Yoyo,
I am a country music fan, and I can definately relate to that song too. Actually, I can relate to too many country songs. I told my fil way back in March that "I was letting myself go". He said why would you do that you are just fine the way you are. I said if H comes back, he is going to be coming back to a whole new me.

My mil just called me. I haven't talked to her in a few days, and we used to talk about everyday. I'm trying to cut off some contact with my ils, not that I don't like talking to them, but I think it will help me detach. From the conversation, I still got the impression that H is miserable, and he still doesn't know what he wants to do. I guess he is in denial not only about how screwed up his life but that this marriage is over. I want to scream at him and say "THERE IS NO CHOICE TO MAKE. WE ARE DONE. YOU WANTED SOMEONE TO TELL YOU WHAT TO DO, SO I MADE IT EASY ON YOU. I MADE THE CHOICE FOR YOU. IF THE OW IS SO GREAT, BE WITH HER AND LEAVE ME THE H$LL ALONE. I'M MOVING ON."

I think that he is going to be in the area this weekend.
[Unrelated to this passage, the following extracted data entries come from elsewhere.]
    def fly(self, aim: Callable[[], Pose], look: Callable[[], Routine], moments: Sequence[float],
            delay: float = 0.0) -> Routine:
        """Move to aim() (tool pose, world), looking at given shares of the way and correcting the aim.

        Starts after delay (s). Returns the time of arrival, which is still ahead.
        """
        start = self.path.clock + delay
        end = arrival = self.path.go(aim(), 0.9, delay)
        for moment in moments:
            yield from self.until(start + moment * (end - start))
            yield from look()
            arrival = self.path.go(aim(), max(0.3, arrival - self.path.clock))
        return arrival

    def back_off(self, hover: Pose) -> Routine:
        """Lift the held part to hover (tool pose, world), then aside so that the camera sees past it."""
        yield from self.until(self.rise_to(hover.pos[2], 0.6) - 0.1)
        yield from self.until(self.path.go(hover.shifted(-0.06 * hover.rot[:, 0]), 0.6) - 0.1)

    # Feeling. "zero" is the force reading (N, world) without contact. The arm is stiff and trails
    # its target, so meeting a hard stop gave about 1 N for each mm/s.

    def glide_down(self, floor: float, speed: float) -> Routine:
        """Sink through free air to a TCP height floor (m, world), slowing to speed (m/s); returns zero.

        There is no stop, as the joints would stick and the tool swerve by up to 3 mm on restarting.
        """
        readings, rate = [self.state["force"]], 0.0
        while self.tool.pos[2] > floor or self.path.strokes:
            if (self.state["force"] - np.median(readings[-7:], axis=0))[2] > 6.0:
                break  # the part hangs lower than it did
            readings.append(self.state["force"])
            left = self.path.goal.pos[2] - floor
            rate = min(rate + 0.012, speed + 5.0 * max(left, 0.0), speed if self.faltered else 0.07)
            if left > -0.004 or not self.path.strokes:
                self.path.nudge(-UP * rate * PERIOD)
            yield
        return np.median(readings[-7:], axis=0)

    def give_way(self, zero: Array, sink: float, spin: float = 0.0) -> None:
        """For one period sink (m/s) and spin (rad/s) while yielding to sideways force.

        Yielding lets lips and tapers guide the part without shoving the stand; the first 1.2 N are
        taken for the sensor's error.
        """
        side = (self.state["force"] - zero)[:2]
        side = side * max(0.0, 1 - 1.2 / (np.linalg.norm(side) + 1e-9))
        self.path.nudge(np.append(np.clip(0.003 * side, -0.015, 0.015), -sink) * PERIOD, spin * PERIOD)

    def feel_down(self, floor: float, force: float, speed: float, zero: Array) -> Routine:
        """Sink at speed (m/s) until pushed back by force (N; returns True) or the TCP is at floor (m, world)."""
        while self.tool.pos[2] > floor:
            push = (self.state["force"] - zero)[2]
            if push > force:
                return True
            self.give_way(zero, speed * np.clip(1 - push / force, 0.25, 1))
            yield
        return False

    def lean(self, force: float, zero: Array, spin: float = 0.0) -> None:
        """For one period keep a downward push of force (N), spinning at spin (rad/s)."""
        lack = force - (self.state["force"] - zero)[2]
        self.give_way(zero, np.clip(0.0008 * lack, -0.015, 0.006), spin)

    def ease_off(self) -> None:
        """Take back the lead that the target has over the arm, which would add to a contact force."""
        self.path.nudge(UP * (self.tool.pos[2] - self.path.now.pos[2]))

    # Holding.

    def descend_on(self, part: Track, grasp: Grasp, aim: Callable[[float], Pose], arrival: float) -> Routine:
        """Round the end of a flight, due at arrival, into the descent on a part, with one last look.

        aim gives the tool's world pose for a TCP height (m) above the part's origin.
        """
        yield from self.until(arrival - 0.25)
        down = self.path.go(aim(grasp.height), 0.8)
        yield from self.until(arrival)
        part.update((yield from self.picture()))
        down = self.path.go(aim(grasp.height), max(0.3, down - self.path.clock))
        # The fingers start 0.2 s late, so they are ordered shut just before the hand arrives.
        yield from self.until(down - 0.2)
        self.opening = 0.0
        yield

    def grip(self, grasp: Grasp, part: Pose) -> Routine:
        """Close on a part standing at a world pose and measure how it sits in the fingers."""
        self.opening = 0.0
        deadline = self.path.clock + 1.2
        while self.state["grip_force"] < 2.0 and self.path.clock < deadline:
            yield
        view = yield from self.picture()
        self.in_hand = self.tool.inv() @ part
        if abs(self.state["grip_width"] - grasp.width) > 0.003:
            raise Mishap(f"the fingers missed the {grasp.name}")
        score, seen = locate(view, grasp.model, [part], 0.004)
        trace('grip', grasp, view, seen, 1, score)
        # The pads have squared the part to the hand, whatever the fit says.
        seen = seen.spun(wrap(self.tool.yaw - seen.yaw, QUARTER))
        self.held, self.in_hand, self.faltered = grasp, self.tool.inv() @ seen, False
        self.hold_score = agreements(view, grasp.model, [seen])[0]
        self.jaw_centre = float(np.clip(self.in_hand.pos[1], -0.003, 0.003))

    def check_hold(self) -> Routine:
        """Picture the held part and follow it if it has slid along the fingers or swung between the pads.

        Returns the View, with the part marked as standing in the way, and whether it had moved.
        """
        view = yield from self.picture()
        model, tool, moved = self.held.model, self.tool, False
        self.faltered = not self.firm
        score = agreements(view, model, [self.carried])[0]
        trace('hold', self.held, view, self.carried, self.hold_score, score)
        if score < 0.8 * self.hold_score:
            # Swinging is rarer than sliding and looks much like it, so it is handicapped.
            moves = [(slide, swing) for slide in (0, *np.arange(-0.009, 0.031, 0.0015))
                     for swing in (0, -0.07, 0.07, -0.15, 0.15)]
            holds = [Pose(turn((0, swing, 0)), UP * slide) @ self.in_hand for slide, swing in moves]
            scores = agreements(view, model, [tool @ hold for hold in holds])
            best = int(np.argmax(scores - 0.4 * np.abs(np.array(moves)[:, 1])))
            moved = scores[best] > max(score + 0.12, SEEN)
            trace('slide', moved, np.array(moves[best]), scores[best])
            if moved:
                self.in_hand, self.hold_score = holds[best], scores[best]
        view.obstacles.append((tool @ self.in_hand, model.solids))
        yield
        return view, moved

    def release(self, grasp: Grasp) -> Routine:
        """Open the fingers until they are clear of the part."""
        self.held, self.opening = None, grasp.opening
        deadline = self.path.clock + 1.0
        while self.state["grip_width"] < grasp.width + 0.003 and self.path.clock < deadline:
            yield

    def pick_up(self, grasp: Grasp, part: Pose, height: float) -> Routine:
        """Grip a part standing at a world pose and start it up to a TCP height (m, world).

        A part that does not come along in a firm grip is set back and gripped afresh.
I think that he plans on meeting up with me to give me the D papers. I'm sure that he didn't want to just send them because he wants to see my reaction and manipulate the situation if he can. If I do see him, I have to be strong. I can't back down (easier said than done). I can't say Is this what you really want? I've done that before and look at where it has got me. My plan is to take the papers, but I am not signing them with him there. I am going to consult an attorney before signing to make sure they say what they are supposed to. I am going to pretend that D is what I want and see his reaction. Actually, I wouldn't be completely pretending, part of me does want a D. Any advice on how to handle this situation?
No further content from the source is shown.